All athletes with exercise-induced symptoms should be evaluated!

Syncope during exercise could be the first clinical manifestation of several conditions associated with sudden cardiac death (SCD) in athletes (e.g., cardiomyopathies and primary arrhythmic diseases) and should be considered a red flag, leading to additional investigations. Otherwise, syncope at rest or after exercise is usually benign and less frequently associated with a life-threatening cardiac condition.

In this paper, Oliveira et al.1 report a case of an athlete with recurrent syncope during exercise, palpitations and dizziness. The electrocardiogram (ECG) showed regular wide complex tachycardia and abnormal repolarization changes at sinus rhythm (T wave inversion in V1–V5). Further investigations – transthoracic echocardiogram, cardiac magnetic resonance (CMR) and genetic test, established the diagnosis of arrhythmogenic right ventricular cardiomyopathy (ARVC). Since both syncope and ventricular tachycardia are established risk factors for SCD in ARVC, a subcutaneous cardioverter was promptly implanted.

Arrhythmogenic right ventricular cardiomyopathy is associated with malignant ventricular arrhythmias triggered by exercise and is a frequent cause of SCD in young athletes, while exercise training itself may accelerate phenotypic expression of this cardiomyopathy. More specifically, high-intensity and high-volume exercise are associated with unfavorable outcomes in ARVC patients, but high-intensity exercise is a stronger marker of ventricular arrhythmias.2 Additionally, competitive sport is associated with a two-fold increased risk of ventricular arrhythmias or SCD and earlier symptoms in ARVC, compared with sedentary individuals and recreational athletes. In this setting, the management of athletes with suspected cardiac disease is frequently challenging.
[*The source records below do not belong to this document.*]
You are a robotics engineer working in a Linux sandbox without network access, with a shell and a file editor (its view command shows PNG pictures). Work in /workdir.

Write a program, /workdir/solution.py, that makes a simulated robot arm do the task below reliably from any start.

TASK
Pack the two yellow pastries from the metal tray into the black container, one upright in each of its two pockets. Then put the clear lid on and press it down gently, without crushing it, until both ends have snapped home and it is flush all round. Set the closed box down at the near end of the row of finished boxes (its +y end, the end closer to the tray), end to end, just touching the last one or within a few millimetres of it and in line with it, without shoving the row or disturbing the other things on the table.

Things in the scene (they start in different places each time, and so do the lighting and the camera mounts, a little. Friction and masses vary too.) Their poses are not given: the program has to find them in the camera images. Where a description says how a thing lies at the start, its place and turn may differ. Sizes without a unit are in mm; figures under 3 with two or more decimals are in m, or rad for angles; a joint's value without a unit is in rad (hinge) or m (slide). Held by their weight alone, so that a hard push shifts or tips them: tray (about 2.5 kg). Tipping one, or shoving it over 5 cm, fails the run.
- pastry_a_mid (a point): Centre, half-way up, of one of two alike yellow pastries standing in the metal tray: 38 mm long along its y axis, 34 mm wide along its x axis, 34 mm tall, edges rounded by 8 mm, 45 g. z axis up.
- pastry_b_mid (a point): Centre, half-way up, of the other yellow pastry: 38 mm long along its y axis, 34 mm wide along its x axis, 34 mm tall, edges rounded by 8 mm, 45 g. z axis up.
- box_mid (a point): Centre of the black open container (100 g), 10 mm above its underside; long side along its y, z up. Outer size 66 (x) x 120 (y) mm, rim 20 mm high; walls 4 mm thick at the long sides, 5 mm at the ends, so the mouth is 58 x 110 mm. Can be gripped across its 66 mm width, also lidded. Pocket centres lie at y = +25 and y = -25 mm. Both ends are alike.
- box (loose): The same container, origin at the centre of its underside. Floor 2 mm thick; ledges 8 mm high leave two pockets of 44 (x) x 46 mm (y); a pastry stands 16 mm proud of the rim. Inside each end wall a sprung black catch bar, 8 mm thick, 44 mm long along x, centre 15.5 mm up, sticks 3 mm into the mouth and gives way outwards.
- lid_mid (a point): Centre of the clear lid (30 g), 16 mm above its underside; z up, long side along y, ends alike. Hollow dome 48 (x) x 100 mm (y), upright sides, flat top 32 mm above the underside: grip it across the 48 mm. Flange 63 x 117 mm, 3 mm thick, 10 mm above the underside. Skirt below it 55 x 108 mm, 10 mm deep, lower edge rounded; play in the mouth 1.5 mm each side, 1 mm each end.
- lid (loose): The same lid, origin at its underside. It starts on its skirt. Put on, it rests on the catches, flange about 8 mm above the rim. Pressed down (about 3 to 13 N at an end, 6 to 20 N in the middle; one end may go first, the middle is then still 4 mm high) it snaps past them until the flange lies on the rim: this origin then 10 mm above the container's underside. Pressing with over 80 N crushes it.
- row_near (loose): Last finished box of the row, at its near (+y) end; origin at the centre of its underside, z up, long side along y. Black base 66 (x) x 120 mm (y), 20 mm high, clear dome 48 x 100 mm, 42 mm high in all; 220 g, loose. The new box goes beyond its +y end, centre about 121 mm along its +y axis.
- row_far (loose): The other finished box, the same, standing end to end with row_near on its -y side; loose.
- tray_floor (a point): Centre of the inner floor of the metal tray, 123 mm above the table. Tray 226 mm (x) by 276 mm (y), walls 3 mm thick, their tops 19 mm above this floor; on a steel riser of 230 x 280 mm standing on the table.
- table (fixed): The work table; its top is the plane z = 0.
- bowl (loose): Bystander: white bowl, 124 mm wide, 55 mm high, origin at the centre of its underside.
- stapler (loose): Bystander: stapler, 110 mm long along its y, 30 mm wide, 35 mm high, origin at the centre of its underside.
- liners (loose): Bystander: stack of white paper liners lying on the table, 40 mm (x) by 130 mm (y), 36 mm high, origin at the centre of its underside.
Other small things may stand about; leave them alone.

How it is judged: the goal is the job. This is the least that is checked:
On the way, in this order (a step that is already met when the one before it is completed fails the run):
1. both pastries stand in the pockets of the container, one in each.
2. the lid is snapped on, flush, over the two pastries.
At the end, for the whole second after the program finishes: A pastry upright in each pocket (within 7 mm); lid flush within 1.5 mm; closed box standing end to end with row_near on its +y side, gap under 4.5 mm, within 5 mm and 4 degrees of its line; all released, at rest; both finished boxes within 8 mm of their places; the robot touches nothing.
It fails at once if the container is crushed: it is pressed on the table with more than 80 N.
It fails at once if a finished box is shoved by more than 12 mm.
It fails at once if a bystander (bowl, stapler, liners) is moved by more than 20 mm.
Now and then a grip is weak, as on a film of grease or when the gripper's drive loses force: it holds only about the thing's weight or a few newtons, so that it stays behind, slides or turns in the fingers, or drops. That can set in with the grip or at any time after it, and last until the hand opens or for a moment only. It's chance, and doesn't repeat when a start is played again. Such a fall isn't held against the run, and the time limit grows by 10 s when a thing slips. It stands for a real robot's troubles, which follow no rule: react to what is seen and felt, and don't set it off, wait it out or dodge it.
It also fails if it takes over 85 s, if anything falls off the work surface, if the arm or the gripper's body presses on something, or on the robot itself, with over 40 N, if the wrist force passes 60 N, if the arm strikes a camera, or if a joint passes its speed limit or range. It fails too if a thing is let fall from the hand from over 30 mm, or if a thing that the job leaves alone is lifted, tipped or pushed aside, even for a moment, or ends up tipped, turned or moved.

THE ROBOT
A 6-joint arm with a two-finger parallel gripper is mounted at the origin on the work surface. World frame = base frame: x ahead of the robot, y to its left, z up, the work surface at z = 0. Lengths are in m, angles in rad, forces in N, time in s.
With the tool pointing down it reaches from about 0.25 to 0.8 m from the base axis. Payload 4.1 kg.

The first problem is the overlap between physiological cardiac adaptations and pathological findings. Physiological right ventricular remodeling is common in endurance athletes and can overlap with ARVC; a comprehensive approach is essential, requiring clinical data and several additional investigations from the ECG to advanced cardiac imaging, especially CMR. Assessment of the severity of ventricular involvement, affecting both ventricles in many cases, in terms of structural changes and systolic dysfunction, is vital for diagnosis and risk stratification, because the more extensive the disease the higher the arrhythmic risk. In this setting, CMR is more useful than echocardiography to evaluate wall motion abnormalities and myocardial fat infiltration and/or scarring.3

The second problem is the sport's eligibility. ARVC, recommendations are clear: participation in high-intensity recreational exercise or any competitive sports is not recommended, including those who are gene positive but phenotype negative.4 In addition, specific sports such as those highly dynamic and stop-and-go activities (e.g., basketball, handball and football), young age at presentation and male gender are associated with a higher risk. Participation in 150 min of low-intensity exercise per week should be considered for all individuals, but further research is needed to explore its safety and prognostic impact.

It is well recognized that exercise is one of the most powerful tools to improve cardiovascular health and the more recent recommendations for exercise in the presence of cardiovascular diseases are less restrictive. However, early detection of high-risk conditions, such as ARVC, in which exercise-induced syncope represents a concerning symptom, is essential to decrease the risk of SCD in athletes.